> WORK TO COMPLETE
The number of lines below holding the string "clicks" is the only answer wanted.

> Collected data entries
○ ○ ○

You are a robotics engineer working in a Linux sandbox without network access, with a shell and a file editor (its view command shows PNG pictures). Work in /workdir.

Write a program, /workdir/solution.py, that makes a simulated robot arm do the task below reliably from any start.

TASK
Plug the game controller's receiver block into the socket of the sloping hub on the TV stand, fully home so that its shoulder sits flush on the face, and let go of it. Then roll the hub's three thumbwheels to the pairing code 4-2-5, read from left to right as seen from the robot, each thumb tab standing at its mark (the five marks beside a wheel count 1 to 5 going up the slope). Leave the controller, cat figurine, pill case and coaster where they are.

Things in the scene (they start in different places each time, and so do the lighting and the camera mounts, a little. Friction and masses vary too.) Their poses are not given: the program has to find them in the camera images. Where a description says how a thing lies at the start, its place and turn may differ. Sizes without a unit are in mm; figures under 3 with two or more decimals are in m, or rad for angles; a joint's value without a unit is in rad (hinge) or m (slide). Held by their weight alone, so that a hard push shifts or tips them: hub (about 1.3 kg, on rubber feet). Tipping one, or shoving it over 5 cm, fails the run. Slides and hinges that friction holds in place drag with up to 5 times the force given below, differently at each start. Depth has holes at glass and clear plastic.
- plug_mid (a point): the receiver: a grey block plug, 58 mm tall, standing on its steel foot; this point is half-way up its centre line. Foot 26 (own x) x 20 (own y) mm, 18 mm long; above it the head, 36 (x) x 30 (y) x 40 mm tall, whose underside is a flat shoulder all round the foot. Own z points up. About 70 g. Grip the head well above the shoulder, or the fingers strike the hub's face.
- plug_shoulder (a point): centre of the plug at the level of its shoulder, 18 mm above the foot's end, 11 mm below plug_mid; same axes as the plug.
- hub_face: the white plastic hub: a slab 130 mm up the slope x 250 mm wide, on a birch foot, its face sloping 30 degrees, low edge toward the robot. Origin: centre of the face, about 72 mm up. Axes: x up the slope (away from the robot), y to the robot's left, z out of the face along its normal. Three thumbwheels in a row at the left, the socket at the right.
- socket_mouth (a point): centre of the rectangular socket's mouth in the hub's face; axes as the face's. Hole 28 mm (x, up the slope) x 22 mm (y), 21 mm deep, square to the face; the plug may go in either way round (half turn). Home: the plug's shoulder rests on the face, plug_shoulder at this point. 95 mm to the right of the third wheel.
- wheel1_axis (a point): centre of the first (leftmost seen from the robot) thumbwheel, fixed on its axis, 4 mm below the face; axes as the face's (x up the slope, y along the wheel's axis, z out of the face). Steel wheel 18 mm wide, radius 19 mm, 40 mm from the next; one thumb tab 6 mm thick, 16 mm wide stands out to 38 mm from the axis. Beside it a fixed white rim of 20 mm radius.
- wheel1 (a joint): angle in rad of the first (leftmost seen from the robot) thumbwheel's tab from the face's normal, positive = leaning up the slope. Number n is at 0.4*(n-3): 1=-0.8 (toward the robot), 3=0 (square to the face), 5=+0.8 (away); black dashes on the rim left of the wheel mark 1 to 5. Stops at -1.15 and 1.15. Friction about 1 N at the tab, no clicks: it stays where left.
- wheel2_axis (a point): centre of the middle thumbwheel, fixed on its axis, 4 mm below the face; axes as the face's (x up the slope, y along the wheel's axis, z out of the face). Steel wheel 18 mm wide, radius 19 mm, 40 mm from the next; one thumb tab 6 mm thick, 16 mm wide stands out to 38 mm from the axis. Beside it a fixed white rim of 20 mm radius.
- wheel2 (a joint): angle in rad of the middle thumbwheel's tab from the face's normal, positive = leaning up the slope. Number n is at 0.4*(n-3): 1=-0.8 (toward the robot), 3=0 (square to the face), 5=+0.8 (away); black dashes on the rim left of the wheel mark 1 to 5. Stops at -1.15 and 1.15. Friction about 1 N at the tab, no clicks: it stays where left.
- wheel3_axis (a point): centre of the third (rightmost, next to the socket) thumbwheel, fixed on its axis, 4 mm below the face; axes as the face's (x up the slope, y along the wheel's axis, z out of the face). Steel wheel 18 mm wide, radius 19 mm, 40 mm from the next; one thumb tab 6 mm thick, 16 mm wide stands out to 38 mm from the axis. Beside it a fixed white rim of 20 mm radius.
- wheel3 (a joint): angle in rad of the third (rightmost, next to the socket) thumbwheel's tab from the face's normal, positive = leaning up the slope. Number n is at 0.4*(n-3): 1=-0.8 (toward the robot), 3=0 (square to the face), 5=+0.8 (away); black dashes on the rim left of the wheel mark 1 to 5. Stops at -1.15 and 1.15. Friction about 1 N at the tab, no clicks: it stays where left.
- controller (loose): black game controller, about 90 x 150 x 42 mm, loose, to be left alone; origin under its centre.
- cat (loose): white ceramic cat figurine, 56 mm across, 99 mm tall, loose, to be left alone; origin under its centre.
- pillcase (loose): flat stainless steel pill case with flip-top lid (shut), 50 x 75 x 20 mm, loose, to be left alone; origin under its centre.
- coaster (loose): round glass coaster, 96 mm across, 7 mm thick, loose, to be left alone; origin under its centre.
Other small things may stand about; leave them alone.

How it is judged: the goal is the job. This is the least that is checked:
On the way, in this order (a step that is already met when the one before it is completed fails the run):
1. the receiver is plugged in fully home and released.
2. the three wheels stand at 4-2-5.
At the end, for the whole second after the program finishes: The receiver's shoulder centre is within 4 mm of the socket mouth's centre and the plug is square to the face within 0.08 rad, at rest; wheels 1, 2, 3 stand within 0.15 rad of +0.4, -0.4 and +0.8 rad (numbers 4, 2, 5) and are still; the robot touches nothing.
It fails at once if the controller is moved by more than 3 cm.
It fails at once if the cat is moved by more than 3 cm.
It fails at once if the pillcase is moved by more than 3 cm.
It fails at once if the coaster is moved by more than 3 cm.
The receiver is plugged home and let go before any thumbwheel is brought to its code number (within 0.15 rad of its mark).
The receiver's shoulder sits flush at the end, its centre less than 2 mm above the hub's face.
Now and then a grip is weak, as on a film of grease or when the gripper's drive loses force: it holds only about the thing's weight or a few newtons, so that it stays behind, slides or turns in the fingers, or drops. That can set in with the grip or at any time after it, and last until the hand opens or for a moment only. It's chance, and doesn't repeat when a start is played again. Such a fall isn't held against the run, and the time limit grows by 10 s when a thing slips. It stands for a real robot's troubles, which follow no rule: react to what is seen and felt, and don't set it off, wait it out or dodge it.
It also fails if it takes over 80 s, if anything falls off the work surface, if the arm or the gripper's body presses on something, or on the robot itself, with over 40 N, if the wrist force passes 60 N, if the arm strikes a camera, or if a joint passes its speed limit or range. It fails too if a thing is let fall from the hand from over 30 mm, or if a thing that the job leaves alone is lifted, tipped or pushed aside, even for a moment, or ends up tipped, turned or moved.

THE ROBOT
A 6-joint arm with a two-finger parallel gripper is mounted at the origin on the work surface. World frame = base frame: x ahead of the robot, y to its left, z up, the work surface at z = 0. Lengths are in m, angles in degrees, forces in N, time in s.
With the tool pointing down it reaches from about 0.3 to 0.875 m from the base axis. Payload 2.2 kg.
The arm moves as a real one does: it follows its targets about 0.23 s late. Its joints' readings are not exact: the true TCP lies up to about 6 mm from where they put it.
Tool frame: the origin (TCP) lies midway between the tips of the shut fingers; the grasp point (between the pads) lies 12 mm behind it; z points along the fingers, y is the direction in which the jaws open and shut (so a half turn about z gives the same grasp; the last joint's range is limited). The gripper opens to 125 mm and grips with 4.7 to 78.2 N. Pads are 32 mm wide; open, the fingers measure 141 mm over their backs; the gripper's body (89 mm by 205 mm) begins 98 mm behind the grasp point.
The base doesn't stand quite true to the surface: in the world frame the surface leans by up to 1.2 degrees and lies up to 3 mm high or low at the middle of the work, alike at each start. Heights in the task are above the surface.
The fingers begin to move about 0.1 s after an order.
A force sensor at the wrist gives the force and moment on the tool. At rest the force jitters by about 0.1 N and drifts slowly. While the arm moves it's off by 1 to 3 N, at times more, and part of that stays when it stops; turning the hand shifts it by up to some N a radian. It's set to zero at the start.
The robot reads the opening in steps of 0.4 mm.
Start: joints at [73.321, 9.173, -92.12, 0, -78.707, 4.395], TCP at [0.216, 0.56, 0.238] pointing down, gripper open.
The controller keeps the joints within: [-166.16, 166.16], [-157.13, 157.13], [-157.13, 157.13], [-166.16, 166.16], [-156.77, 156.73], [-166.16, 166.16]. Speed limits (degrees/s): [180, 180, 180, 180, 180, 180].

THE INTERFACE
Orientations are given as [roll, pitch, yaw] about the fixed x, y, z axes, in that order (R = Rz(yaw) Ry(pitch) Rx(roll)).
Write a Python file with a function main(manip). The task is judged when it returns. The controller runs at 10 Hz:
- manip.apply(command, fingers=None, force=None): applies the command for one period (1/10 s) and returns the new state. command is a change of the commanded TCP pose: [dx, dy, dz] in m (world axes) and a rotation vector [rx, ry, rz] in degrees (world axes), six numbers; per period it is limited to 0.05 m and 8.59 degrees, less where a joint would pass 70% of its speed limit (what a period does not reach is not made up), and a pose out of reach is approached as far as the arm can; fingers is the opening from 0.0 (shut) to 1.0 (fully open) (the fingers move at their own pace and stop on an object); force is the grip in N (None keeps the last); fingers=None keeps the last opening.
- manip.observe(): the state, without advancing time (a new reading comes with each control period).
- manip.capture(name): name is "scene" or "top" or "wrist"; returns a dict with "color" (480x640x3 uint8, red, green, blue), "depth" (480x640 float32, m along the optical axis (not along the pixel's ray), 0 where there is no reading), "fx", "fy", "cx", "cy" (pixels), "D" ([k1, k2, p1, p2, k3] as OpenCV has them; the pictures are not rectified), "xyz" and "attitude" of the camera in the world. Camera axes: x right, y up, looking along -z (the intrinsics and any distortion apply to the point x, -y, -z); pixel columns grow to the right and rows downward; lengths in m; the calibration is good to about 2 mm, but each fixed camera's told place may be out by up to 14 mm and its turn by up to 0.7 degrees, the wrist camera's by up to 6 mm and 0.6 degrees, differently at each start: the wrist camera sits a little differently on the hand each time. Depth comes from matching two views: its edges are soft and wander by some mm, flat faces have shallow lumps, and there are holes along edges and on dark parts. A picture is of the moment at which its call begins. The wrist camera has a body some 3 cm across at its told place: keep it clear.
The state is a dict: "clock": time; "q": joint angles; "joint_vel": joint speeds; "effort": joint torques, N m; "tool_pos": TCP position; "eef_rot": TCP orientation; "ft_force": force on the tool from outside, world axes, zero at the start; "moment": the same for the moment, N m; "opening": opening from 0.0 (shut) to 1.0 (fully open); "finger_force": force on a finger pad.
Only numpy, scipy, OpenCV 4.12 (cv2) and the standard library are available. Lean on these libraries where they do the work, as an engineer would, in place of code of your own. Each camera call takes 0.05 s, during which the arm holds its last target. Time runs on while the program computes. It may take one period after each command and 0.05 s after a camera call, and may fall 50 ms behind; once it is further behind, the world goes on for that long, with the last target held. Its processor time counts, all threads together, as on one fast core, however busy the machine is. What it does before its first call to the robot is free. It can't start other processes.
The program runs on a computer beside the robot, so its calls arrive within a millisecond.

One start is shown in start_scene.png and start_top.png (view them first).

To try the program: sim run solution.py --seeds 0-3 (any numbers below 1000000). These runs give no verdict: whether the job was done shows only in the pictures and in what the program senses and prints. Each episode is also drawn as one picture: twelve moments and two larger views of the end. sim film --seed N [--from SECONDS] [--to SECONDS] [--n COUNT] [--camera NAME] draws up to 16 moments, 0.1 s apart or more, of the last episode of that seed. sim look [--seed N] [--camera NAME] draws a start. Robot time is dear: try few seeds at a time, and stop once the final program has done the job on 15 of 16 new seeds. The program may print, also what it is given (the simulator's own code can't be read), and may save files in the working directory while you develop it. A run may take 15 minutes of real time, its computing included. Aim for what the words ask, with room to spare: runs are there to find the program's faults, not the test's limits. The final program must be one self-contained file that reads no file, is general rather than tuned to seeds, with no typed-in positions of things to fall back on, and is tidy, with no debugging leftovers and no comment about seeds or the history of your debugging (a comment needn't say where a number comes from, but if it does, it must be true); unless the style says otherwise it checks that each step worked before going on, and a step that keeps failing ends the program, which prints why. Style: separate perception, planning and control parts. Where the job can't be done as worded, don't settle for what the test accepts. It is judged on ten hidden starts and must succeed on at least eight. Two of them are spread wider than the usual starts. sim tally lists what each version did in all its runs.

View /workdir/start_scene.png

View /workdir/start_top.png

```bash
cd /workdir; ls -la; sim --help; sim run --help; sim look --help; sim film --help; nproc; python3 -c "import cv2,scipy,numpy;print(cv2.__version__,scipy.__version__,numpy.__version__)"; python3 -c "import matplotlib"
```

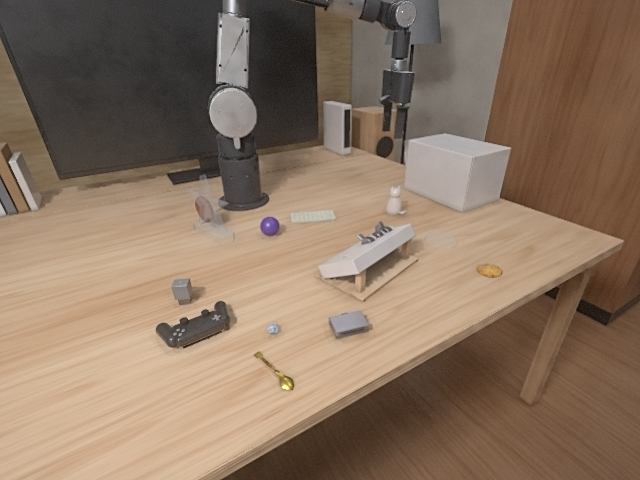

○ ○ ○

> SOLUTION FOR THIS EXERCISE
3